As I am on the other side of a curtain nearby doing a quick EKG on a patient that had seemed to have
vagaled but just wasn't coming around in a timely enough fashion for my liking, I had to listen to pyelo ranting at a just-below-yelling-decibel-level:
...yeah they have me in a hucking chair in the middle of the hucking department...no I am NOT in a hucking bed I am sitting here in a chair! Yeah I told her to take it out and she wouldn't...because it is so hard to start a hucking IV on me!! Yeah, they are so hucking brutal down here...they are waaay hucking better in ADC...I just cannot believe the hucking treatment I am getting....I don't even hucking know what the huck I am waiting for...this stupid hucking antibiotic isn't hucking working anyway!....
And on and on and on she went in a similar fashion. I could feel the anger rising in me. I felt my face beginning to flush and my heart rate starting to rise.
Why was she allowed to pollute our emergency department with her sense of entitlement, her anger and her foul language? Why was I feeling so incredibly offended by her mouth? I used to be a basketball referee for crying out loud! I've been called every name in the book in front of hundreds of people and I had never taken it this personally.

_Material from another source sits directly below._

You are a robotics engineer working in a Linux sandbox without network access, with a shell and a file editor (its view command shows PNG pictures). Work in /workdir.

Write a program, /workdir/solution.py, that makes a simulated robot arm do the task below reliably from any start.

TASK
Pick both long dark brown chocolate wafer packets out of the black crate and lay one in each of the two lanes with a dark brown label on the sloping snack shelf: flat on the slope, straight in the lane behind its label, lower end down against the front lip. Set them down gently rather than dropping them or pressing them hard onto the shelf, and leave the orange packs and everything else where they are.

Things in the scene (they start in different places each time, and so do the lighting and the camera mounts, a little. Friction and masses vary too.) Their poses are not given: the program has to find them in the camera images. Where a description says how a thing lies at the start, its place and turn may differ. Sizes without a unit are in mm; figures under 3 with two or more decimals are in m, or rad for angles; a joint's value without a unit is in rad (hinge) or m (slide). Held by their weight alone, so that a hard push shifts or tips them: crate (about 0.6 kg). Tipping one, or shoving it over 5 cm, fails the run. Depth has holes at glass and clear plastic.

Why was the person who was the
least in need of emergency care in the entire department allowed to rudely and inappropriately disturb patients and family members with dissatisfaction over her care?
Because I didn't do a
thing about it.
Ugh. It makes my stomach turn a flip every time I think back to it.
Why didn't I walk over to her and say, "please turn off your cell phone, as you can see there are signs everywhere restricting their use. Also, please refrain from using such offensive language. If you are not happy with your care here please feel free to be seen at XYZ emergency which is about a 10 minute drive away. Thank you and good night".
I am so angry with myself for cowering away from the confrontation that would have spared my other patients, family members, and colleagues from her ridiculous (and totally unreasonable) ranting.
And I am also unhappy with myself for
hating this woman who
was sick and clearly has other issues than her pyelo or she wouldn't be acting out in the way that she did.
I have been thinking of ways I will deal with these things in the future, how I will handle them more pro-actively. How I will learn to "hate the bad man's actions but not hate the bad man". How I can try to see those poor qualities in myself and change them; the sense of entitlement, the impatience, the desire for attention.
And how I will let go of this, move on , regrow that thick skin I once had, and keep smiling.